对米拉搓板路的结果追溯和加速度响应图表见图14 和图15,可以看到在对后左和后右覆盖同样的通道时,左后轮和轮毂施加了一个更高的载荷和加速度响应。通过对轮毂加速度的第二次检查,确认以上结论是正确的,并且仅仅针对米拉搓板路工况的左后轮响应。很明显,米拉的搓板路工况比襄阳的搓板路工况的损伤要大。除了这个差异,对于其他通道的分析情况,仍然给出了关于累积损伤的一个良好匹配。通过模糊处理这个单独的数据并作为车辆的一个因素进行折中,可以得出结论,两个试验场的累计损伤数据匹配情况很好,尤其是力矢量,见图13。
图14 米拉搓板路左后轮心和右后轮心力比较
图15 米拉搓板路左后轮毂和右后轮毂加速度比较
4.3 功率谱密度研究
作为第三个检查因素,对车轮力传感器和加速度的频率成分通过功率谱密度分析进行评估,并对米拉试验场和襄阳试验场进行了比较,结果见图16~图18。为了更容易进行比较,图中显示了纵向、横向和垂向质心加速度。
图16 频率分析:重心位置功率谱密度比较(Ax)
图17 频率分析:重心位置功率谱密度比较(Ay)
图18 频率分析:重心位置功率谱密度比较(Az)
从图中可以看到,两个试验场的横向和垂直方向的频率匹配很好。然而可以看到,纵向频率仍然有偏离。细看米拉数据,图16 中在15 Hz和29 Hz 之间有两个尖峰来自齿形路和搓板路工况。其已经在虚拟损伤研究中推导出,在搓板路上左后轮与右后轮的响应不同,其输入值更高,而且襄阳试验场不能复制其中齿形路工况的频率。之前已经提到相关分析是最佳匹配,但是没有完美的匹配,因为部分路面不能进行复制。
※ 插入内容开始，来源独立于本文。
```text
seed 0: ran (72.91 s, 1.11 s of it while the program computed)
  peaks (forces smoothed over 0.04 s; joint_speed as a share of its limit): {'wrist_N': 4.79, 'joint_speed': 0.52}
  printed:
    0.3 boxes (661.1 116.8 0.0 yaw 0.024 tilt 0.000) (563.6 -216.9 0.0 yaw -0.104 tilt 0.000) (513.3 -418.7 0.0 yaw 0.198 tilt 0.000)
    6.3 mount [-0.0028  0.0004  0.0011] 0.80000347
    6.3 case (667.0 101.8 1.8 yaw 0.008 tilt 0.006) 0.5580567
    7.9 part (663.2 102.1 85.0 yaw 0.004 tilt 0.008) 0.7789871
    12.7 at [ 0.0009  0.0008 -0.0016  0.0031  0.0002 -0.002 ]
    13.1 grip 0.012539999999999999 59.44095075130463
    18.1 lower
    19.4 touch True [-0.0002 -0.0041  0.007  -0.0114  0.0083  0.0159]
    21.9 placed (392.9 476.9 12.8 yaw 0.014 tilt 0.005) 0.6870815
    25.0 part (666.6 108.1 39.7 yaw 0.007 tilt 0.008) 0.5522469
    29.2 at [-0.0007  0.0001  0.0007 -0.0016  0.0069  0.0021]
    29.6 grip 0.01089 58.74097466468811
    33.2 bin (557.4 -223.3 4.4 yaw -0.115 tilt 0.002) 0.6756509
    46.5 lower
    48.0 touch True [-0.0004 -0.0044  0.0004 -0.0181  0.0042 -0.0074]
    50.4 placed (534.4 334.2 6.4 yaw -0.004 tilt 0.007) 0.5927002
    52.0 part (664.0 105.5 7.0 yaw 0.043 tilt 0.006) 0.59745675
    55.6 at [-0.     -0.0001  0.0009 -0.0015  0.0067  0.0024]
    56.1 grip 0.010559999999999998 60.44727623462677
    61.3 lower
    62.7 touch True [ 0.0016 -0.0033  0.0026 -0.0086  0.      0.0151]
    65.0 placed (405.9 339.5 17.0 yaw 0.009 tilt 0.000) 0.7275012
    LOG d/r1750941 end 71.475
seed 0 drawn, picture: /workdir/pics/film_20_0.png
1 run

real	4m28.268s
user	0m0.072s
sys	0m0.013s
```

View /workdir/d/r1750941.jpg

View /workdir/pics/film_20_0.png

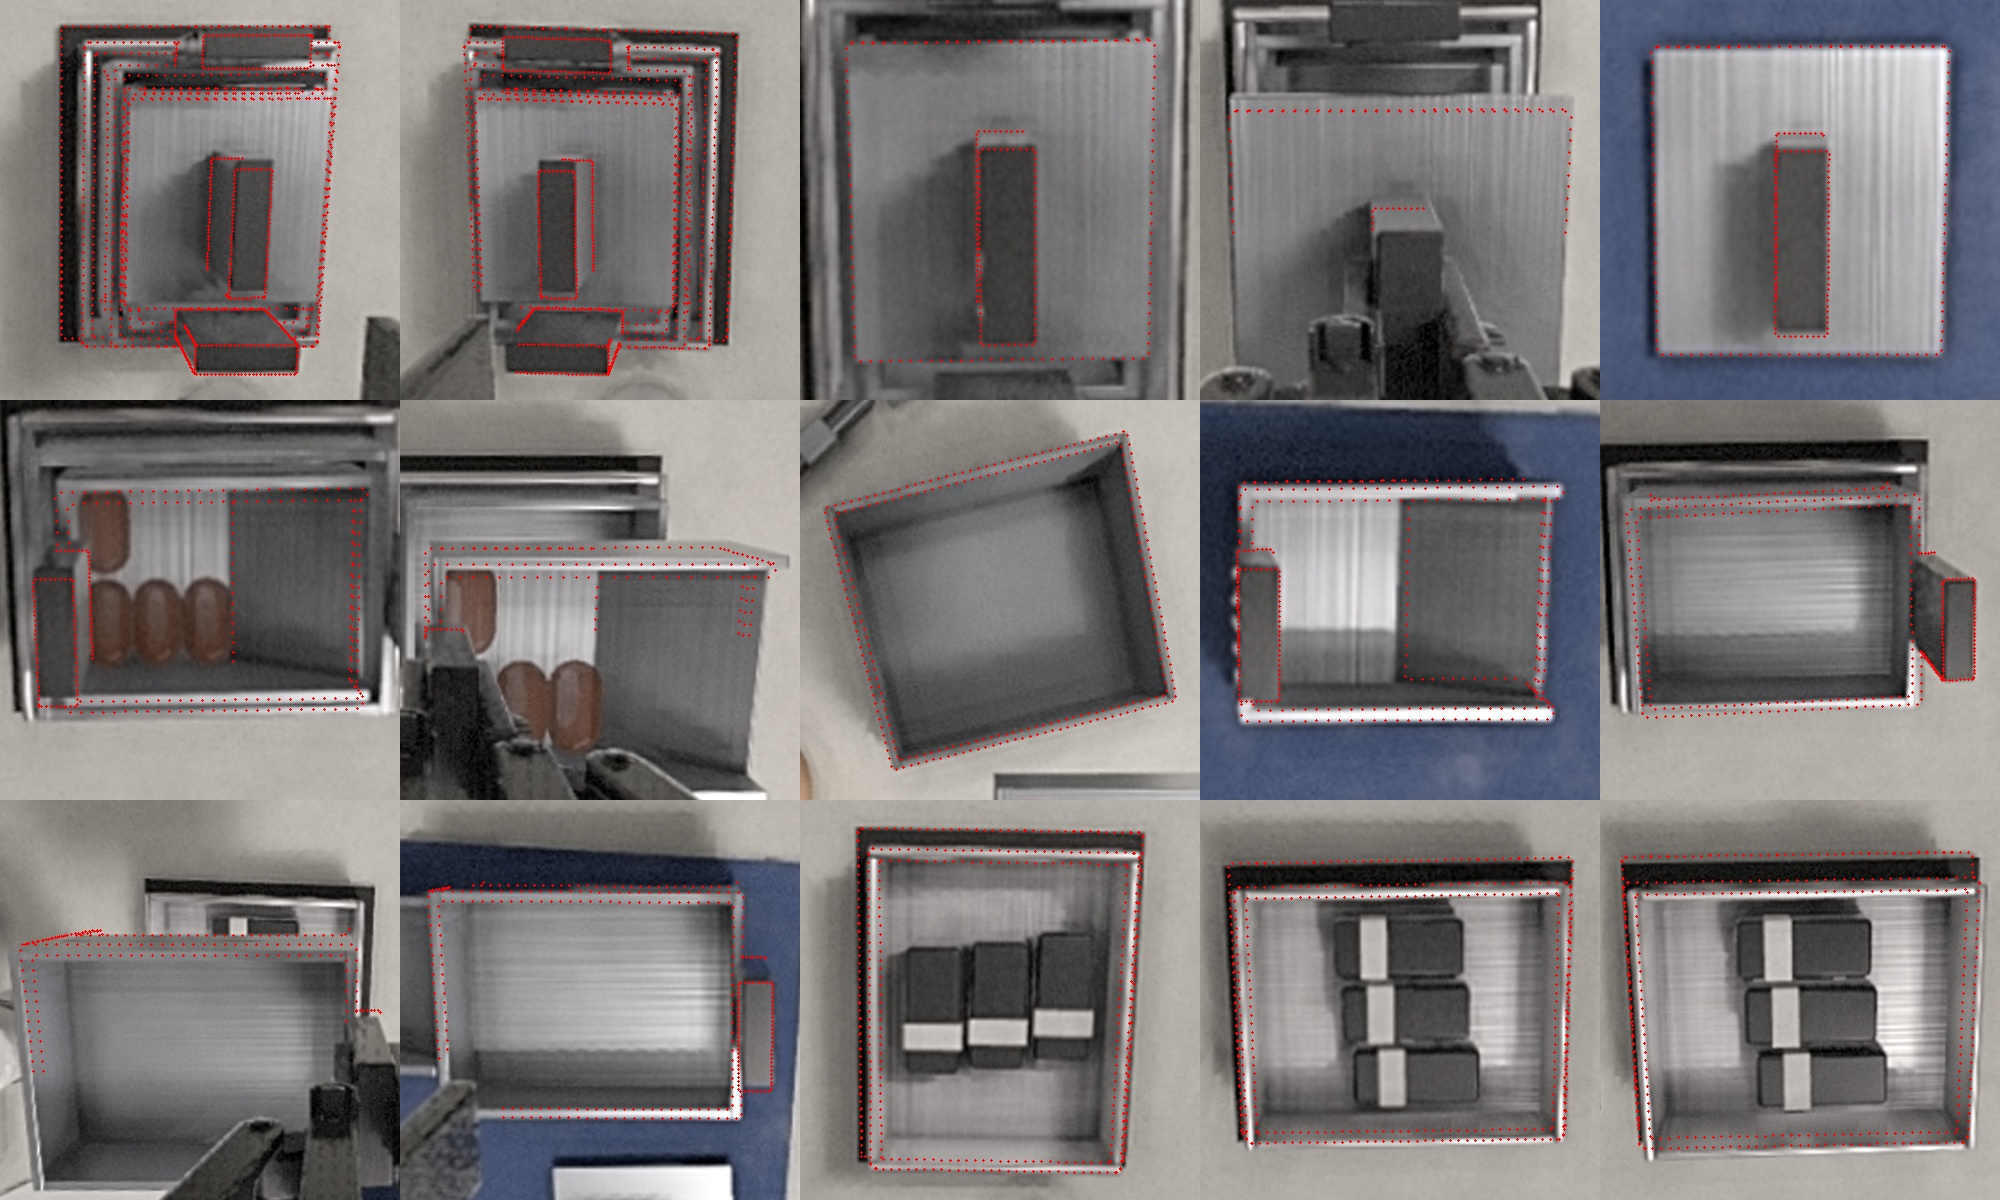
图19~图21 显示了米拉移除搓板路和齿形路工况后功率谱的比较,可以看到三个方向都匹配很好。
图19 频率分析:重心位置功率谱密度比较(去除齿形路和搓板路)(Ax)
图20 频率分析:重心位置功率谱密度比较(去除齿形路和搓板路)(Ay)
图21 频率分析:重心位置功率谱密度比较(去除齿形路和搓板路)(Az)
5 结论
最终米拉与襄阳的相关结果提供了一个很好的匹配,即襄阳试验场试验路线的375个循环和米拉试验场试验路线的326个循环等效。实际上遇到了很多困难,如襄阳路面对Postel路面的省略,米拉搓板路面相对襄阳路面左后轮的输入更高,以及由于襄阳的齿形路缺少而提供了一个独特的频率迹象。所以,在进行分析时两个试验场的数据无法实现完全匹配,必须进行一定的折中处理。然而,数据采用三个独立的方法进行分析审查,即幅值-计数、虚拟损伤以及频谱分析,确认得出的结果为最好的匹配。可以认为,这次匹配是一个很好的平衡,有效地匹配了两个试验场的幅值计数、累计损伤以及频率内容。